Indonesia semakin menunjukkan posisinya sebagai kekuatan strategis kawasan dalam sektor pangan dan energi. Presiden Prabowo Subianto menerima telepon dari Perdana Menteri Australia, Anthony Albanese, pada 21 April 2026 terkait kerja sama ekspor pupuk urea Indonesia ke Australia.
Dalam komunikasi tersebut, PM Albanese menyampaikan apresiasi atas persetujuan Indonesia untuk mengekspor 250.000 ton pupuk urea pada tahap pertama guna membantu memenuhi kebutuhan pertanian Australia.
“Saya berterima kasih kepada Presiden Prabowo yang membantu mengamankan pupuk tambahan bagi Australia,” ujar Albanese dalam pernyataannya.
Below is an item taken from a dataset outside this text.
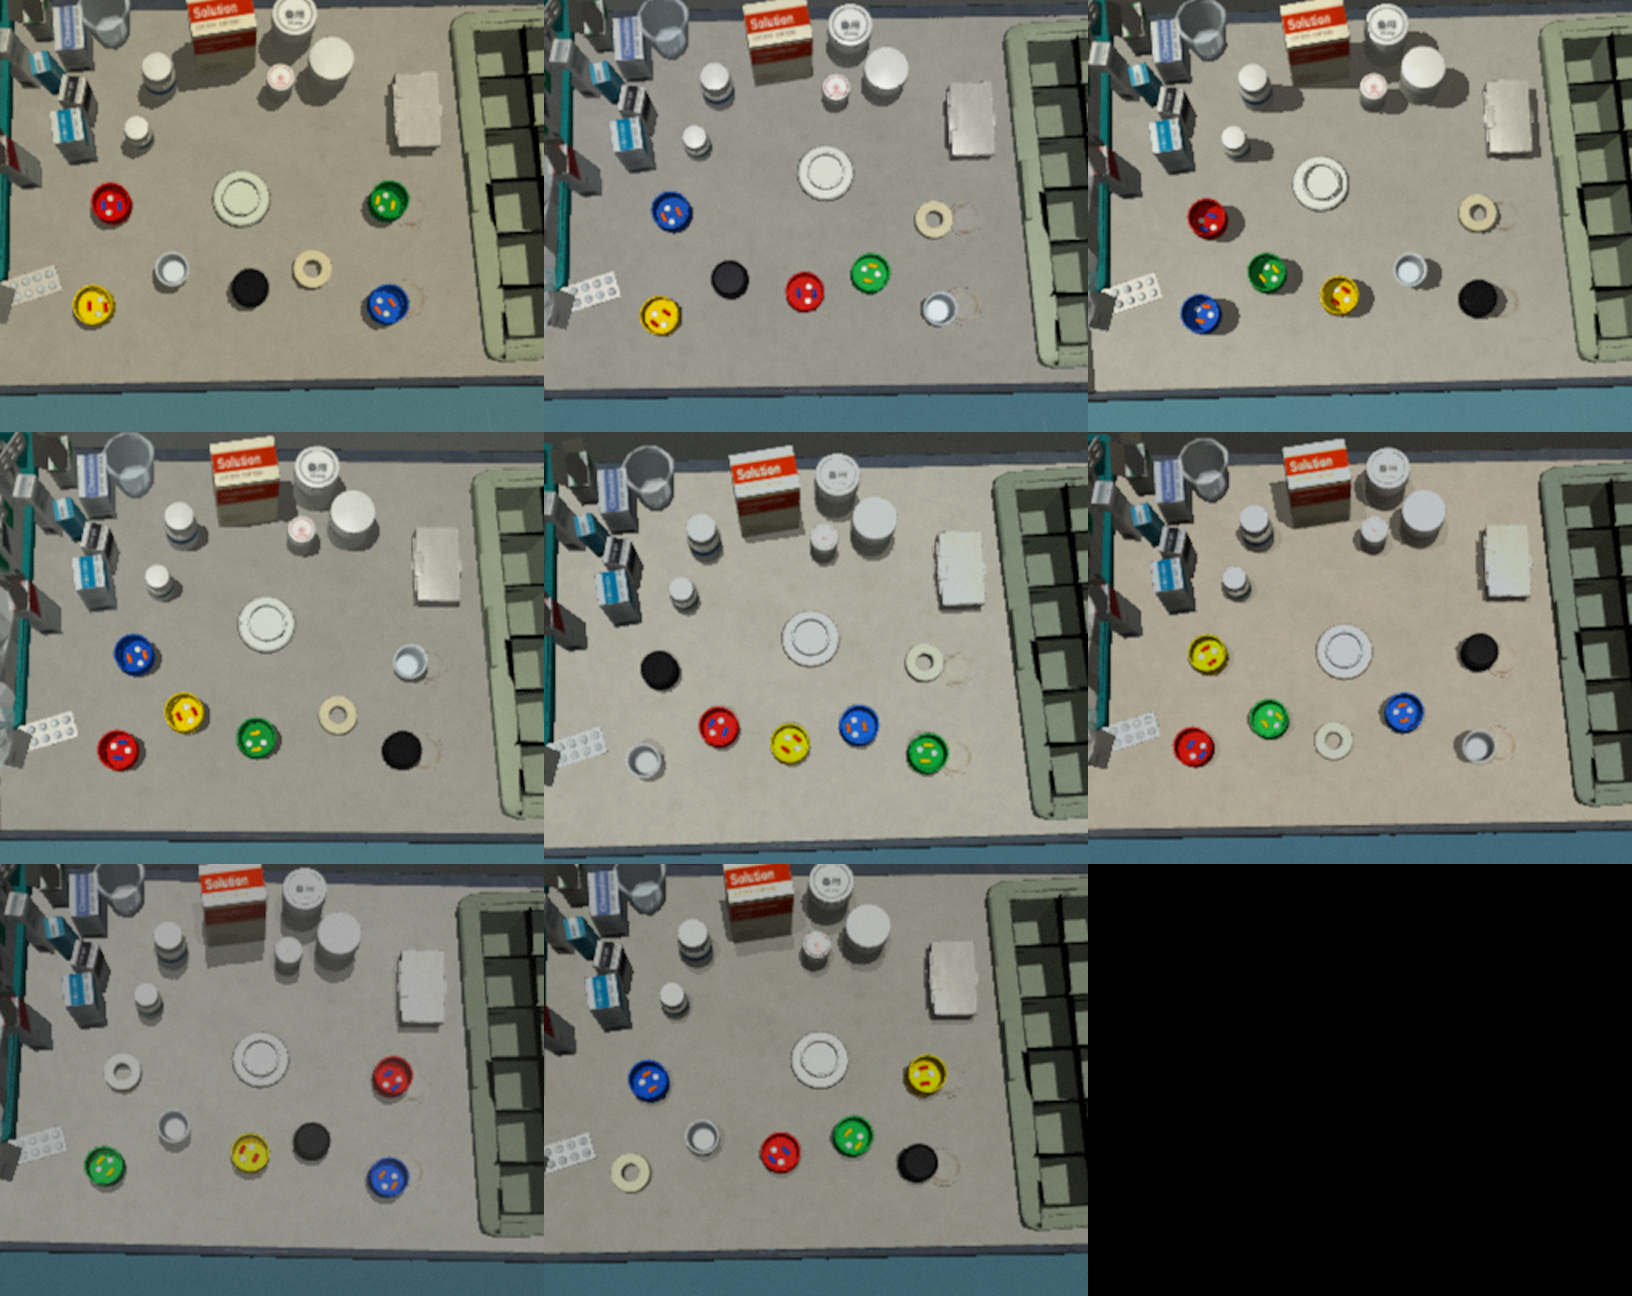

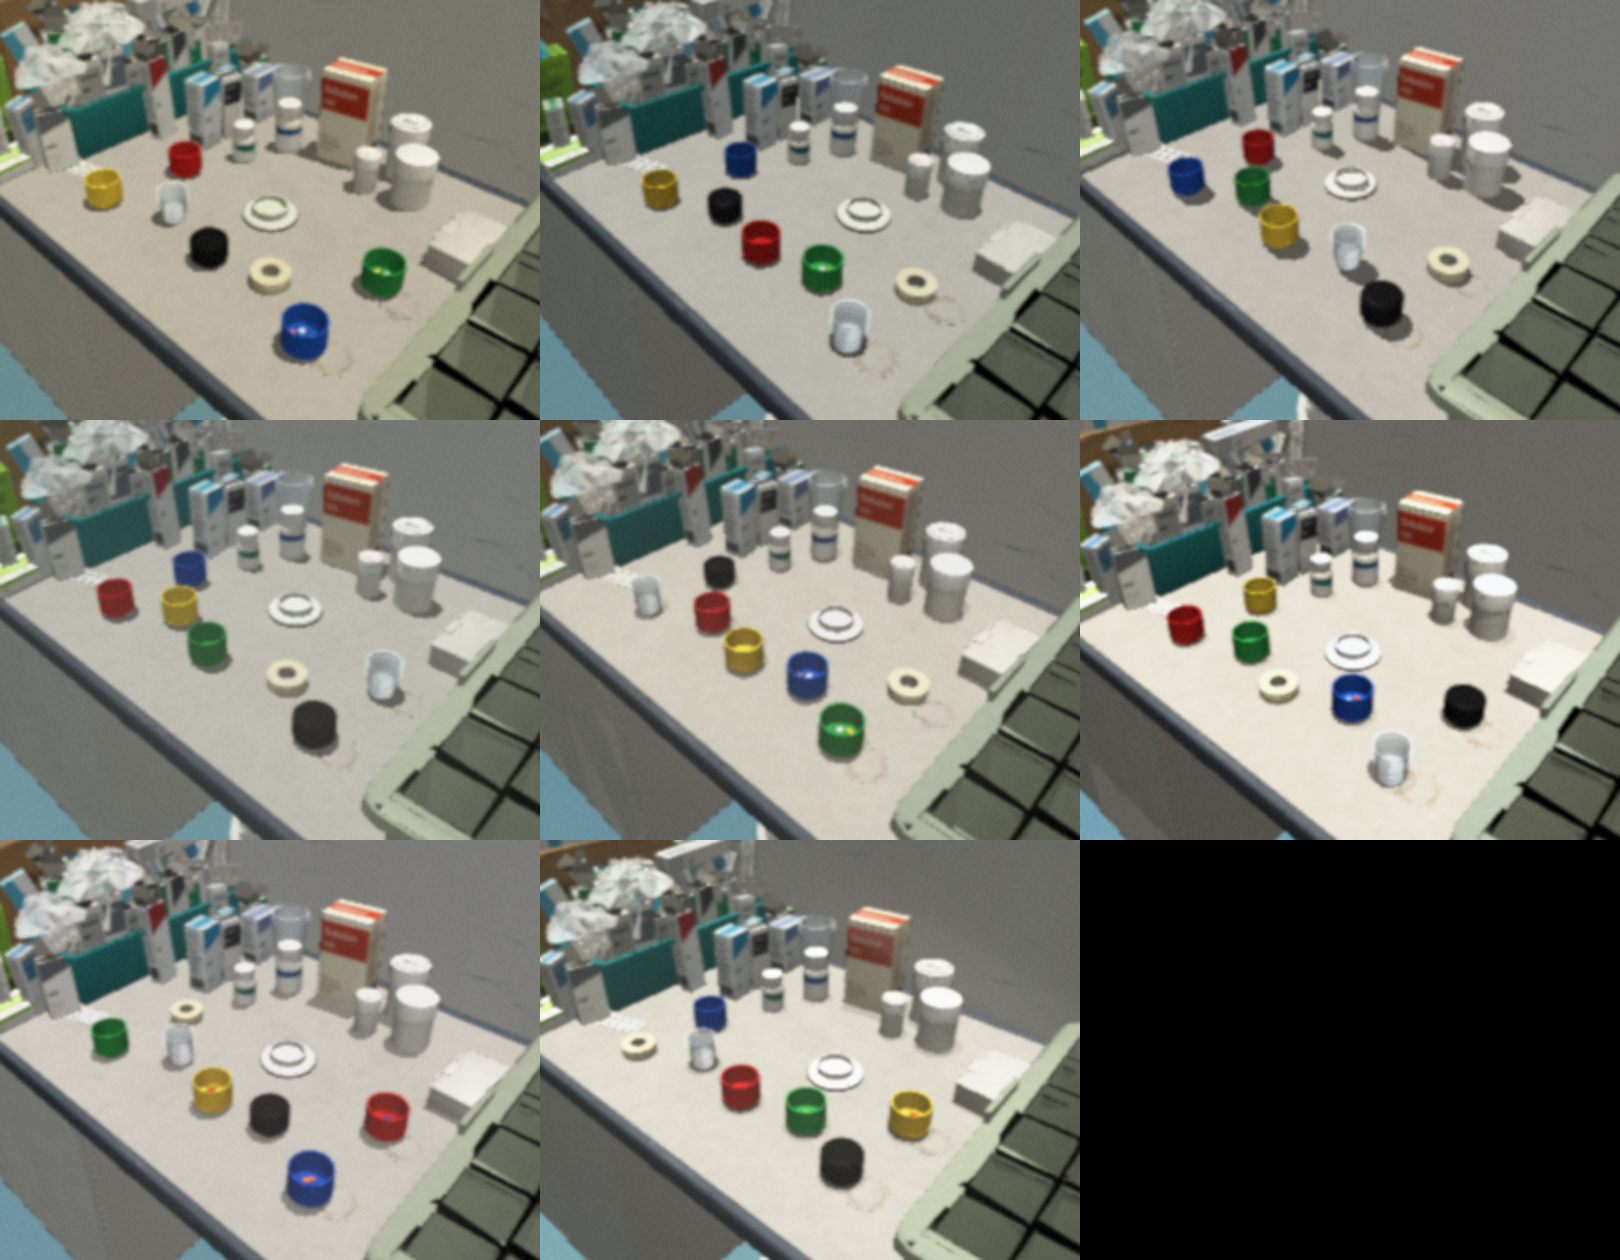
Kerja sama tersebut dinilai menjadi bukti meningkatnya peran Indonesia dalam menjaga stabilitas pangan regional di tengah ketidakpastian geopolitik global dan krisis rantai pasok dunia.
Pemerintah Indonesia menegaskan bahwa ekspor pupuk tidak hanya ditujukan ke Australia. Sejumlah negara lain seperti India, Filipina, Thailand, dan Brasil juga masuk dalam rencana ekspor dengan total komitmen sekitar 1 juta ton.
Meski demikian, pemerintah memastikan kebijakan ekspor dilakukan secara terukur dengan tetap memprioritaskan kebutuhan petani dalam negeri.
Berdasarkan data Kementerian Pertanian, produksi urea nasional mencapai 7,8 juta ton, sementara kebutuhan domestik berada di kisaran 6,3 juta ton. Kondisi tersebut memungkinkan Indonesia menjaga ketahanan pangan nasional sekaligus memperluas pengaruh ekonomi di kawasan internasional.
Sebelumnya, Wakil Menteri Pertanian juga menerima kunjungan Duta Besar Australia untuk Indonesia guna membahas permintaan pembelian pupuk urea oleh Australia.
Australia sendiri selama ini sangat bergantung pada pasokan pupuk dari Tiongkok. Namun memburuknya hubungan diplomatik Canberra-Beijing serta kebijakan pembatasan ekspor urea oleh Tiongkok membuat Australia mulai mencari mitra baru yang lebih stabil dan terpercaya.
Dalam situasi tersebut, Indonesia dinilai menjadi alternatif strategis karena memiliki kapasitas produksi besar dan lokasi geografis yang lebih dekat sehingga biaya logistik lebih efisien.
Media The Australian bahkan menyebut langkah Indonesia sebagai bentuk solidaritas antarnegara tetangga di tengah meningkatnya proteksionisme global.
Kebijakan ini sekaligus memperlihatkan bahwa Indonesia tidak hanya fokus membangun ketahanan pangan domestik, tetapi juga mulai memainkan peran penting dalam menjaga stabilitas pangan kawasan menuju visi besar Indonesia Emas 2045.